As of Dec. 31, Kodak owed $1.2 billion for its retirees' benefits. Kodak also pays about $10 million per month for their benefits. The company has been making those payments throughout the bankruptcy case, resulting in $90 million in expenditures.
Founded in 1880 by George Eastman, Kodak was once the world's leading producer of film and cameras. Since it filed for bankruptcy on Jan. 19, the Rochester, N.Y., company has been seeking to reposition its business to focus on commercial, packaging and functional printing solutions and enterprise services.

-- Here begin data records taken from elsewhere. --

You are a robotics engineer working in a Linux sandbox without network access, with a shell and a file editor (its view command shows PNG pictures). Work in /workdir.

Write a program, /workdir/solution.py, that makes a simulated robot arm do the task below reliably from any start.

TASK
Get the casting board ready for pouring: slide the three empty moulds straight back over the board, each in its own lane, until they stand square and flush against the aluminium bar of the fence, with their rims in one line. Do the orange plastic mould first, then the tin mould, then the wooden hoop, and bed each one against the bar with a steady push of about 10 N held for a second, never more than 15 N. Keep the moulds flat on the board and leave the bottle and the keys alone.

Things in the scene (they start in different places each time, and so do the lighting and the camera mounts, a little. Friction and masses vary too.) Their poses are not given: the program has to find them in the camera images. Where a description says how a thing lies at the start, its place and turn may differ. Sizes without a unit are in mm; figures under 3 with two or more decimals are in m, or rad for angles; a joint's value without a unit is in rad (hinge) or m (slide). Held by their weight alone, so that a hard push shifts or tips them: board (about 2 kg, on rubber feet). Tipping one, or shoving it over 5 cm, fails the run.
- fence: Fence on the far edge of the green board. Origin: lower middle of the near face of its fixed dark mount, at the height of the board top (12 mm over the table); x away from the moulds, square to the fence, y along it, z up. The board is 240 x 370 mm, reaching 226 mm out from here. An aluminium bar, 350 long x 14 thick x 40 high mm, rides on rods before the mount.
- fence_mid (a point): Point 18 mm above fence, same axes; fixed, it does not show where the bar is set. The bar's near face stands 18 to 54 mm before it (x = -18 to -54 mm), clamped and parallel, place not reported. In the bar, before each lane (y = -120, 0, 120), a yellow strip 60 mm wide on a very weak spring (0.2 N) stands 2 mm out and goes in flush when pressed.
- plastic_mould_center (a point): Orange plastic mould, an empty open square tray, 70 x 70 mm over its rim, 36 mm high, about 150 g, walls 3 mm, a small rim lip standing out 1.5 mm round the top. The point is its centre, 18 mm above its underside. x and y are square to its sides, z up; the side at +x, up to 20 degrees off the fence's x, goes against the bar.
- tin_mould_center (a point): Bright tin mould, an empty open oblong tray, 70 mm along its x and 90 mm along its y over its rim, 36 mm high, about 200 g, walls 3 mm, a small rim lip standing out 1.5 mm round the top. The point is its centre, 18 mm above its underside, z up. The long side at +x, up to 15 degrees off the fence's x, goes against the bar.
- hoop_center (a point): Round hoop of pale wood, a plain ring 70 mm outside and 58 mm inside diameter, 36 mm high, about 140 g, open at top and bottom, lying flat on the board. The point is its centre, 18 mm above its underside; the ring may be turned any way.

Andrew G. Dietderich, John J. Jerome, Michael H. Torkin and Mark U. Schneiderman at Sullivan & Cromwell LLP and Pauline K. Morgan and Joseph M. Barry at Young Conaway Stargatt & Taylor LLP are debtor counsel. Lonie A. Hassel and Edward J. Meehan of Groom Law Group Chtd. are Kodak's special counsel relating to the retiree negotiations. James A. Mesterharm of AlixPartners LLP is Kodak's chief restructuring officer. David Descoteaux of Lazard is the company's investment banker.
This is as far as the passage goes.